Practically, Sesame's framework sets a foundation for workflows where medicinal chemists seed fragments and rely on the model to elaborate them into synthetically accessible, pocket-compatible molecules. Such approaches may enable rapid iteration in lead optimization, balancing exploration and exploitation in chemical space more effectively than prior systems.

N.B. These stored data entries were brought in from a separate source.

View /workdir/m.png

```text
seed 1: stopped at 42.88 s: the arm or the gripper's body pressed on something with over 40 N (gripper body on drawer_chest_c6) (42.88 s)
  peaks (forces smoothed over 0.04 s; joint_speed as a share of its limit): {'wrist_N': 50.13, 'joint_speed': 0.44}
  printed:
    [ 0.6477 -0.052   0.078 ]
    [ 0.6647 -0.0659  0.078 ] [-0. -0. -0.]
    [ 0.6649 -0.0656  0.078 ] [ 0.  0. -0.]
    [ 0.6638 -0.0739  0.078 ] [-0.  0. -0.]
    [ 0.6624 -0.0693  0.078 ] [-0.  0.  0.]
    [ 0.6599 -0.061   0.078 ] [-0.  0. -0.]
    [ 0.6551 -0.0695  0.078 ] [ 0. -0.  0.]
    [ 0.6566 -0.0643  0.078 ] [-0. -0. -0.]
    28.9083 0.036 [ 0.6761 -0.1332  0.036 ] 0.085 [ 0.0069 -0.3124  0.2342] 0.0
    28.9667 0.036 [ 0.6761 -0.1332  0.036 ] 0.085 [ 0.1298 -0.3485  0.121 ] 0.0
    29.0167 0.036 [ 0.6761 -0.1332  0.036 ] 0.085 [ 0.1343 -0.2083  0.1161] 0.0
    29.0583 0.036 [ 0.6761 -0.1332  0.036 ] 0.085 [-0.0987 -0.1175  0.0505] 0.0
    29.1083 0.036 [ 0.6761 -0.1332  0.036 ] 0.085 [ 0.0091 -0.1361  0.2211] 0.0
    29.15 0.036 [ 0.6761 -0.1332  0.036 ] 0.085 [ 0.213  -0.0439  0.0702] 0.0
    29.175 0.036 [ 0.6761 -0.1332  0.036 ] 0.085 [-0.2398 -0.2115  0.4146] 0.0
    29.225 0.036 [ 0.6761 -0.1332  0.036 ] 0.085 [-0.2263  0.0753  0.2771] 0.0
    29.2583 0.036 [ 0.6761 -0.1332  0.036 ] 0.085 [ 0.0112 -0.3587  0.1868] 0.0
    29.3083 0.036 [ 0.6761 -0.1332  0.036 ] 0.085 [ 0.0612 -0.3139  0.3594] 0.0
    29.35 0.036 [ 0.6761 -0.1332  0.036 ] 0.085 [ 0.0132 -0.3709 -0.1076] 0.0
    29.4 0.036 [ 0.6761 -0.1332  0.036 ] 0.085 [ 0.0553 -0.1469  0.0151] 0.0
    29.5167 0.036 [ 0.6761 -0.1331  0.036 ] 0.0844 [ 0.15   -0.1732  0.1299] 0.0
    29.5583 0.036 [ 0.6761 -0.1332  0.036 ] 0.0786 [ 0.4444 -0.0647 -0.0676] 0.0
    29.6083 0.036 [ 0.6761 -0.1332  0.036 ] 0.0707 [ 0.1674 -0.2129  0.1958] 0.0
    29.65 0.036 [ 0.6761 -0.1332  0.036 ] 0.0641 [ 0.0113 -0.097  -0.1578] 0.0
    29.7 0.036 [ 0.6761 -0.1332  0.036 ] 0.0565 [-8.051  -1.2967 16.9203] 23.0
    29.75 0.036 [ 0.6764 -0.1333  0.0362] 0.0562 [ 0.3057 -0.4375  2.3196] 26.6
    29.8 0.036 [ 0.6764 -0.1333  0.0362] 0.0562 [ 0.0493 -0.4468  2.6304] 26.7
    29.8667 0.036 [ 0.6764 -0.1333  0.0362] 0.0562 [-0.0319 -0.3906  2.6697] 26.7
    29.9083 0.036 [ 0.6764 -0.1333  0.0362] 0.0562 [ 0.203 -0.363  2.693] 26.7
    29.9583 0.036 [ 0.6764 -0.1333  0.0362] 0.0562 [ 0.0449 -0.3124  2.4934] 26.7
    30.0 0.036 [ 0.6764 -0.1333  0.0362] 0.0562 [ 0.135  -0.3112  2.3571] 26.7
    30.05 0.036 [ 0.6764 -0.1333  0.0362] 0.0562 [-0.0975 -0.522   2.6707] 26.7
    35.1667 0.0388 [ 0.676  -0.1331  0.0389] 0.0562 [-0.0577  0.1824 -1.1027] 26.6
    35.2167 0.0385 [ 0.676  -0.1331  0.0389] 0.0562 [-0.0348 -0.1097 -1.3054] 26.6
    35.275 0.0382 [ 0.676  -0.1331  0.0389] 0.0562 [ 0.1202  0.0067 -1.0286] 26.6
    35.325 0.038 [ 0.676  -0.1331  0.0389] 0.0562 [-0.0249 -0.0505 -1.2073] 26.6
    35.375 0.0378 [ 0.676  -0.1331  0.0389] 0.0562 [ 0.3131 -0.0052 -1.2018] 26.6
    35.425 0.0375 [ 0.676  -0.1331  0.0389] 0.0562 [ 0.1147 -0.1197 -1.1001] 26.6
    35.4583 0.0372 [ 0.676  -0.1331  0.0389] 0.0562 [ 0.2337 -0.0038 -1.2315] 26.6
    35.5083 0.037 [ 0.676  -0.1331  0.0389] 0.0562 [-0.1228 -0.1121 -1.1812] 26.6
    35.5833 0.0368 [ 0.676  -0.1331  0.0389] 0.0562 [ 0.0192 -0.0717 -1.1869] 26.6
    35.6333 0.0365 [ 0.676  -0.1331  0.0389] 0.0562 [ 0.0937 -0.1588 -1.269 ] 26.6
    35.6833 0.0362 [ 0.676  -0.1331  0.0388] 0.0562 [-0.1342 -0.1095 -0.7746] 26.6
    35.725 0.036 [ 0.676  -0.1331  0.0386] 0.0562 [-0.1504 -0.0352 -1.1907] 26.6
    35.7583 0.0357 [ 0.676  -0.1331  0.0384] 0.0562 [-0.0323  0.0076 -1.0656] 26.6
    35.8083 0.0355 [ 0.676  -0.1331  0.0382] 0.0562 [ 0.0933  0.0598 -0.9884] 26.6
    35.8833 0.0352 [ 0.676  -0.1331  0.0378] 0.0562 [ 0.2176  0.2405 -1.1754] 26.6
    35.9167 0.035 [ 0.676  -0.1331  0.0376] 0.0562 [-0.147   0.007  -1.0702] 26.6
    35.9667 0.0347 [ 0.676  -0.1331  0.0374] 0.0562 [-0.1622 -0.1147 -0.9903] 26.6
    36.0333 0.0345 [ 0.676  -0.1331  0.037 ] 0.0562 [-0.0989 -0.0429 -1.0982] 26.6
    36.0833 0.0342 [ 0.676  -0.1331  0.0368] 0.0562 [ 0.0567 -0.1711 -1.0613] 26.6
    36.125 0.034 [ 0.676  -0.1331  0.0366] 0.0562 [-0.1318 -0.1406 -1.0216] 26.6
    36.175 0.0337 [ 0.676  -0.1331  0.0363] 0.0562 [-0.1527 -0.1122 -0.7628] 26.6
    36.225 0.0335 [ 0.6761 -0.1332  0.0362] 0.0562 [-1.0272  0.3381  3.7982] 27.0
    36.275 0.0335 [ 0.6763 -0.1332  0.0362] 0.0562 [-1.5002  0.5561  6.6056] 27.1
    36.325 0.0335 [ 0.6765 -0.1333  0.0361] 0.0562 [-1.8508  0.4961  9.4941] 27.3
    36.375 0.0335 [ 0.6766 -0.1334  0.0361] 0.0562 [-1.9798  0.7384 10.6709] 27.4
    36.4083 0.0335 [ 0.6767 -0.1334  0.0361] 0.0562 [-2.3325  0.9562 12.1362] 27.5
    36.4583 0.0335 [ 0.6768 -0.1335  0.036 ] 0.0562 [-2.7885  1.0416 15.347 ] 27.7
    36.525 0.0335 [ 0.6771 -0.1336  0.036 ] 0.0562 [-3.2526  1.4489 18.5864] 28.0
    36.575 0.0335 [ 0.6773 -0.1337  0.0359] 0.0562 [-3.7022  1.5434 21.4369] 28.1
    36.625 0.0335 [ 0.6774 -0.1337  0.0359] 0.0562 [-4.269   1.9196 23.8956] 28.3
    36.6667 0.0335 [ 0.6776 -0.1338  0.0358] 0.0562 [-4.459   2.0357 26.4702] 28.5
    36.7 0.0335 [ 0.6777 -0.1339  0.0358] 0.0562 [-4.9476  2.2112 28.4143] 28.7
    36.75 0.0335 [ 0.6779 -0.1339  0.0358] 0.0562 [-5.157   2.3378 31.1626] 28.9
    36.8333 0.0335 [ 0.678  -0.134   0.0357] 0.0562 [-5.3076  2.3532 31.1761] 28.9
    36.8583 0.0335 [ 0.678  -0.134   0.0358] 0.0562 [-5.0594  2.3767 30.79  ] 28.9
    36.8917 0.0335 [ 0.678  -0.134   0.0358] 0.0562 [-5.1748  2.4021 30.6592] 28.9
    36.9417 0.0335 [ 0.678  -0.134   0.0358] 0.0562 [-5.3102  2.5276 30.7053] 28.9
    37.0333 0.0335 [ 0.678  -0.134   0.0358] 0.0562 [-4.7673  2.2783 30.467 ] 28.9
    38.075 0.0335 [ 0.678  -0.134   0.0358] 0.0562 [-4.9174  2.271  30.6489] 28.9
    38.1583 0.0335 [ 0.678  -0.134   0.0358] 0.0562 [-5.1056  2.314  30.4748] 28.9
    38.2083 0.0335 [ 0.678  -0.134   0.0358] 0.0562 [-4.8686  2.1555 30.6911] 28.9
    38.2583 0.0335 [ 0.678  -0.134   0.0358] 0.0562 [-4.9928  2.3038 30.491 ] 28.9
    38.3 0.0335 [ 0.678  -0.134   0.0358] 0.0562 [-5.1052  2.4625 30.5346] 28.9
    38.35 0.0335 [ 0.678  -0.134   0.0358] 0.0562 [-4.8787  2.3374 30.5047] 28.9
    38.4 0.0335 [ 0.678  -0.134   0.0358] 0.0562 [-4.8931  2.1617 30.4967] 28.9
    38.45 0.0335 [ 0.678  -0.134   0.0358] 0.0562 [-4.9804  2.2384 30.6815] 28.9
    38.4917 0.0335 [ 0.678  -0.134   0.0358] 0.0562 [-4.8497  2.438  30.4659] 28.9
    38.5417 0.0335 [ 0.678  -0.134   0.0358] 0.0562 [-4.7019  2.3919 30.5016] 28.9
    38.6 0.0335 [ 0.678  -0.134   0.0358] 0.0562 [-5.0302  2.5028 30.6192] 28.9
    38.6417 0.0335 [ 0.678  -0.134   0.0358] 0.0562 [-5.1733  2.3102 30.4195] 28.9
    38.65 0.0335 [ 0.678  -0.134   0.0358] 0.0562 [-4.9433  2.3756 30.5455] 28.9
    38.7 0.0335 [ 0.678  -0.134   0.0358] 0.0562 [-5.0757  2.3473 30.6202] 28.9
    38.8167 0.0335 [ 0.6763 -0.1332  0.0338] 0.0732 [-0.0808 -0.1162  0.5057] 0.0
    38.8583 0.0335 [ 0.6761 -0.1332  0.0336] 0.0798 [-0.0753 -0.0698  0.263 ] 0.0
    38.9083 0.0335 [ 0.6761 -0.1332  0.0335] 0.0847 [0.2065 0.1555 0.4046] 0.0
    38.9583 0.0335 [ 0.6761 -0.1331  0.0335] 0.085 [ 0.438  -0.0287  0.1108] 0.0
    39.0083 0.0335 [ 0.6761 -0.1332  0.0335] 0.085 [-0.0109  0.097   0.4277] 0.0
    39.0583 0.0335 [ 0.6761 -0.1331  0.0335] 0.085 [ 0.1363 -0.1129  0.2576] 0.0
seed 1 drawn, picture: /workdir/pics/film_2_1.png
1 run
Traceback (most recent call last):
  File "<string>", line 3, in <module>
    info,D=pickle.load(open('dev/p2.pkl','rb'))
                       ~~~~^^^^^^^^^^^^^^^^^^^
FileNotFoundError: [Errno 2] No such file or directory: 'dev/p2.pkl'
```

Speculation on Future Developments

Future directions will likely extend Sesame’s composability, integrating downstream synthesizability filters or reaction network decoders. Further architectural refinements may improve variable-atom count stability or address excess singleton atom errors. Adapting models to exploit richer physical property maps, possibly leveraging higher-resolution protein-ligand datasets or multi-channel field conditioning, could push structural awareness further. Integration with flow-matching approaches for improved sampling efficiency and physical realism, as well as expanded fragment-conditioned design strategies, are anticipated.

Conclusion

Sesame presents a robust structure-aware generative framework for molecular design, unifying fragment-based lead optimization and de novo synthesis through spatial density-map conditioning. The architecture's core innovations—attention-based density map sampling, hybrid discrete-continuous diffusion, and trajectory-based finetuning—enable practical, theory-aligned workflows in computational drug discovery. Empirical results confirm reliable fragment retention and molecule validity, supporting both structural insight-driven human workflows and automated exploration in chemically relevant spaces.